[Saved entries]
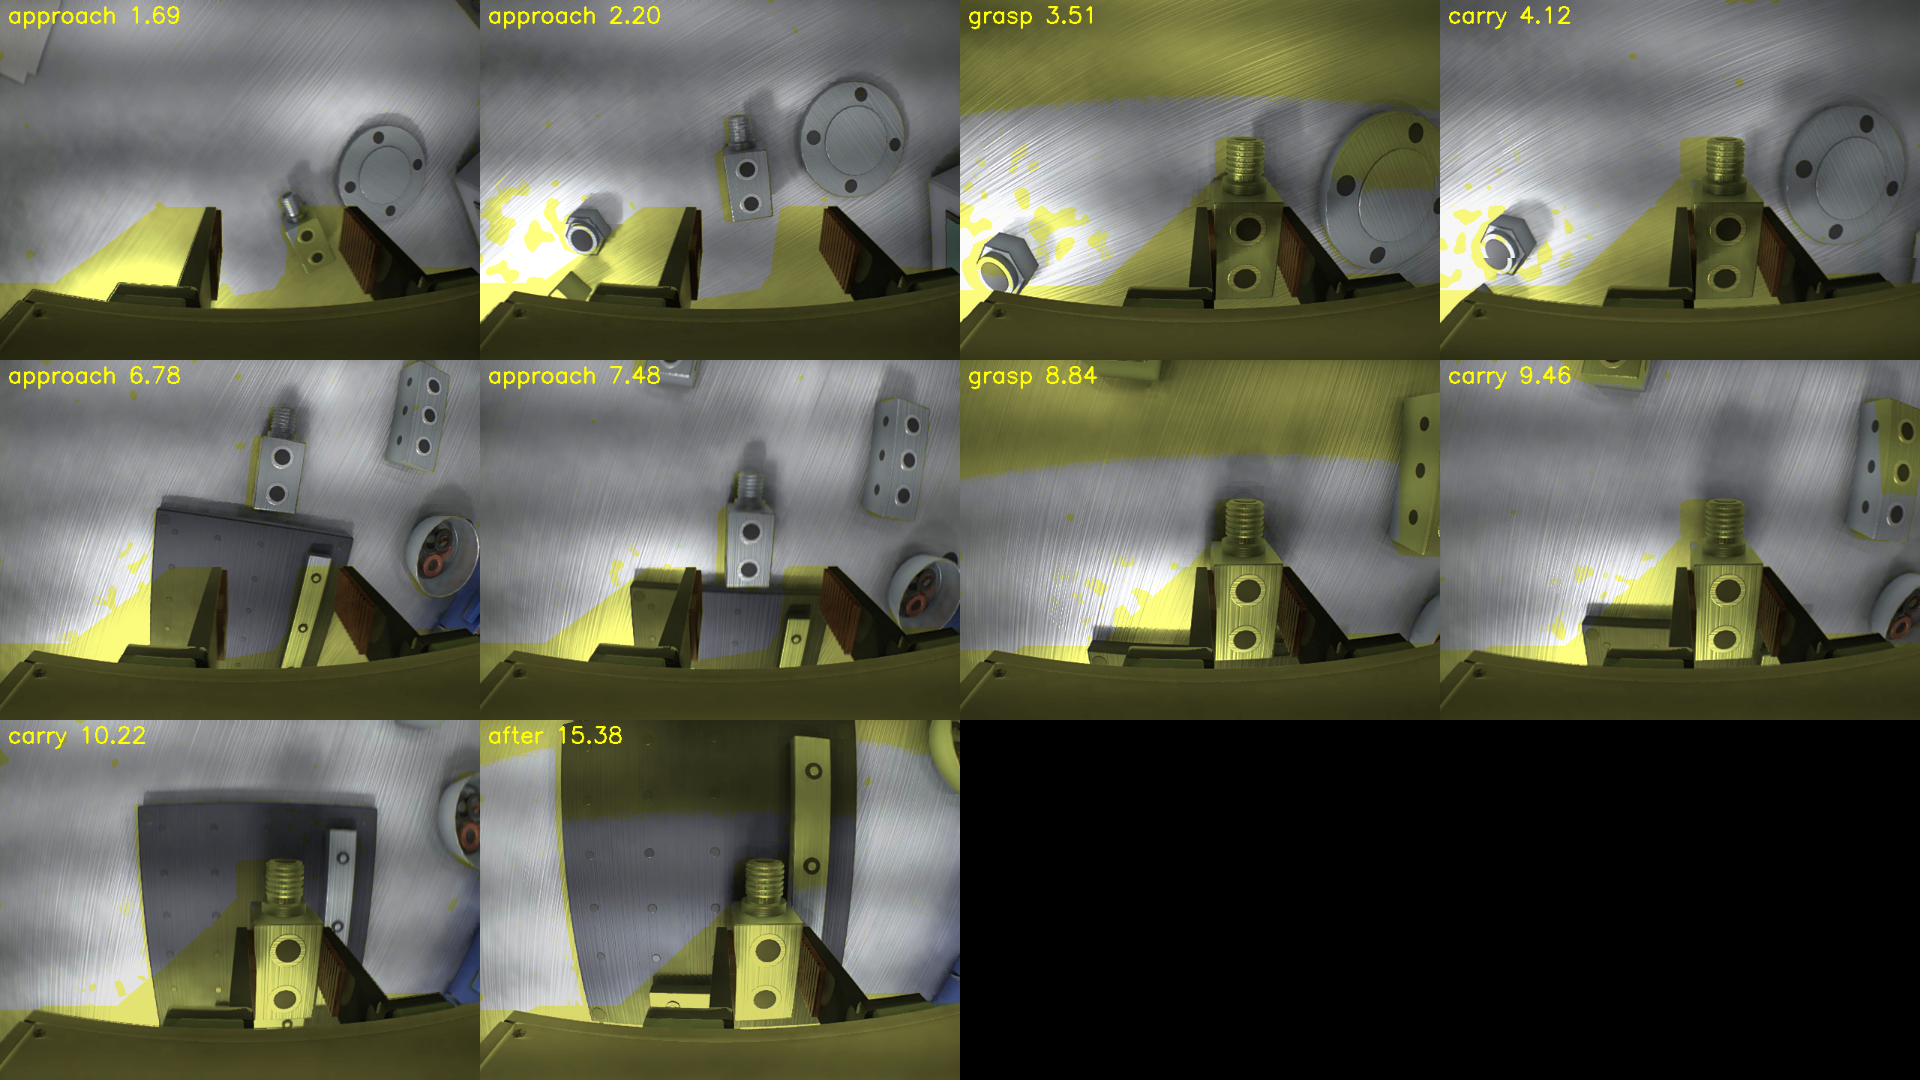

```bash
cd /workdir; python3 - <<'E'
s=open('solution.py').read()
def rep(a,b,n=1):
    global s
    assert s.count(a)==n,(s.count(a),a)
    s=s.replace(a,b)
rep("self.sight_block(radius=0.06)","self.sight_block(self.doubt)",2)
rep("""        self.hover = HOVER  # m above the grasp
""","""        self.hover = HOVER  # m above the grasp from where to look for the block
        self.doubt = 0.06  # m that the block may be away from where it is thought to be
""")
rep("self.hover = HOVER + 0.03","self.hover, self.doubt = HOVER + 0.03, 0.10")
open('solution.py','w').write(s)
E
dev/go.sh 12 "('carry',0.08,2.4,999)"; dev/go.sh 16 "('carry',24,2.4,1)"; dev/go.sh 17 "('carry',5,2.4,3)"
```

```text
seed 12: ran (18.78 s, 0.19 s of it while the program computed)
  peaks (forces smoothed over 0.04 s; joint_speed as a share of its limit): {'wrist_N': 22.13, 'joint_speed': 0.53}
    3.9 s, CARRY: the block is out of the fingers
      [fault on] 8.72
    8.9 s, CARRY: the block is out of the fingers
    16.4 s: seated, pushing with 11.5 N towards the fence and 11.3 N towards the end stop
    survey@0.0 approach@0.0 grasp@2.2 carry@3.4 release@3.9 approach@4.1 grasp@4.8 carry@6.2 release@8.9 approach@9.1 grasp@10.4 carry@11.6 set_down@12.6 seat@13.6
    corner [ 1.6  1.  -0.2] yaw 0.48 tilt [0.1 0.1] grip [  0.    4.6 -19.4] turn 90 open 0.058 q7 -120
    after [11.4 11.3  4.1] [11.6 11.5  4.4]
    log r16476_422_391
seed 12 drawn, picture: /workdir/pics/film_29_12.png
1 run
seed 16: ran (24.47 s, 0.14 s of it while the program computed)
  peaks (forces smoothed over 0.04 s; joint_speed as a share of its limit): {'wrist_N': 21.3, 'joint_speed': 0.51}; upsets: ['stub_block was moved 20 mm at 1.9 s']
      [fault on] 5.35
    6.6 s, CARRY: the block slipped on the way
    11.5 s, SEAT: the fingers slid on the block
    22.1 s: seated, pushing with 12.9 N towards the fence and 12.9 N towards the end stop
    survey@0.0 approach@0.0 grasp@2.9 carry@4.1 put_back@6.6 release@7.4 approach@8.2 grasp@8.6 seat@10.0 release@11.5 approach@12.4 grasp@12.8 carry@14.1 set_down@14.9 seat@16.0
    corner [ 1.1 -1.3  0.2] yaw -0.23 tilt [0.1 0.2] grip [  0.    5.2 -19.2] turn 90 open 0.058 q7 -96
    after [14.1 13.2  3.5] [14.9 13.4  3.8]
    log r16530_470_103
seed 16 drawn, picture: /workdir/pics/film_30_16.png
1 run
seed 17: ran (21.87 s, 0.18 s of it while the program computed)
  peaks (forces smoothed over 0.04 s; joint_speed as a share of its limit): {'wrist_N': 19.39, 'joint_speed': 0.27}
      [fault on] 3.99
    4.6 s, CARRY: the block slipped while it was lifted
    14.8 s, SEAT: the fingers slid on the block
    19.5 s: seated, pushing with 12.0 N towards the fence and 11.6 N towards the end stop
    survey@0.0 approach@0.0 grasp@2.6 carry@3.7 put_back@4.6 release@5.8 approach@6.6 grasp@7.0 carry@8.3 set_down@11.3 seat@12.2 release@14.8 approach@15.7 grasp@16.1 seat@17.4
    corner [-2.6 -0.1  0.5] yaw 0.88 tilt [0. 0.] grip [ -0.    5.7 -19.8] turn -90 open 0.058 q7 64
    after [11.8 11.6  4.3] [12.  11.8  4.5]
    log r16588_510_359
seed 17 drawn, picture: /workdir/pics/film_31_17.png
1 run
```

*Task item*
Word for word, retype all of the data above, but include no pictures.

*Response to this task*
```bash
cd /workdir; python3 - <<'E'
s=open('solution.py').read()
def rep(a,b,n=1):
    global s
    assert s.count(a)==n,(s.count(a),a)
    s=s.replace(a,b)
rep("self.sight_block(radius=0.06)","self.sight_block(self.doubt)",2)
rep("""        self.hover = HOVER  # m above the grasp
""","""        self.hover = HOVER  # m above the grasp from where to look for the block
        self.doubt = 0.06  # m that the block may be away from where it is thought to be
""")
rep("self.hover = HOVER + 0.03","self.hover, self.doubt = HOVER + 0.03, 0.10")
open('solution.py','w').write(s)
E
dev/go.sh 12 "('carry',0.08,2.4,999)"; dev/go.sh 16 "('carry',24,2.4,1)"; dev/go.sh 17 "('carry',5,2.4,3)"
```

```text
seed 12: ran (18.78 s, 0.19 s of it while the program computed)
  peaks (forces smoothed over 0.04 s; joint_speed as a share of its limit): {'wrist_N': 22.13, 'joint_speed': 0.53}
    3.9 s, CARRY: the block is out of the fingers
      [fault on] 8.72
    8.9 s, CARRY: the block is out of the fingers
    16.4 s: seated, pushing with 11.5 N towards the fence and 11.3 N towards the end stop
    survey@0.0 approach@0.0 grasp@2.2 carry@3.4 release@3.9 approach@4.1 grasp@4.8 carry@6.2 release@8.9 approach@9.1 grasp@10.4 carry@11.6 set_down@12.6 seat@13.6
    corner [ 1.6  1.  -0.2] yaw 0.48 tilt [0.1 0.1] grip [  0.    4.6 -19.4] turn 90 open 0.058 q7 -120
    after [11.4 11.3  4.1] [11.6 11.5  4.4]
    log r16476_422_391
seed 12 drawn, picture: /workdir/pics/film_29_12.png
1 run
seed 16: ran (24.47 s, 0.14 s of it while the program computed)
  peaks (forces smoothed over 0.04 s; joint_speed as a share of its limit): {'wrist_N': 21.3, 'joint_speed': 0.51}; upsets: ['stub_block was moved 20 mm at 1.9 s']
      [fault on] 5.35
    6.6 s, CARRY: the block slipped on the way
    11.5 s, SEAT: the fingers slid on the block
    22.1 s: seated, pushing with 12.9 N towards the fence and 12.9 N towards the end stop
    survey@0.0 approach@0.0 grasp@2.9 carry@4.1 put_back@6.6 release@7.4 approach@8.2 grasp@8.6 seat@10.0 release@11.5 approach@12.4 grasp@12.8 carry@14.1 set_down@14.9 seat@16.0
    corner [ 1.1 -1.3  0.2] yaw -0.23 tilt [0.1 0.2] grip [  0.    5.2 -19.2] turn 90 open 0.058 q7 -96
    after [14.1 13.2  3.5] [14.9 13.4  3.8]
    log r16530_470_103
seed 16 drawn, picture: /workdir/pics/film_30_16.png
1 run
seed 17: ran (21.87 s, 0.18 s of it while the program computed)
  peaks (forces smoothed over 0.04 s; joint_speed as a share of its limit): {'wrist_N': 19.39, 'joint_speed': 0.27}
      [fault on] 3.99
    4.6 s, CARRY: the block slipped while it was lifted
    14.8 s, SEAT: the fingers slid on the block
    19.5 s: seated, pushing with 12.0 N towards the fence and 11.6 N towards the end stop
    survey@0.0 approach@0.0 grasp@2.6 carry@3.7 put_back@4.6 release@5.8 approach@6.6 grasp@7.0 carry@8.3 set_down@11.3 seat@12.2 release@14.8 approach@15.7 grasp@16.1 seat@17.4
    corner [-2.6 -0.1  0.5] yaw 0.88 tilt [0. 0.] grip [ -0.    5.7 -19.8] turn -90 open 0.058 q7 64
    after [11.8 11.6  4.3] [12.  11.8  4.5]
    log r16588_510_359
seed 17 drawn, picture: /workdir/pics/film_31_17.png
1 run
```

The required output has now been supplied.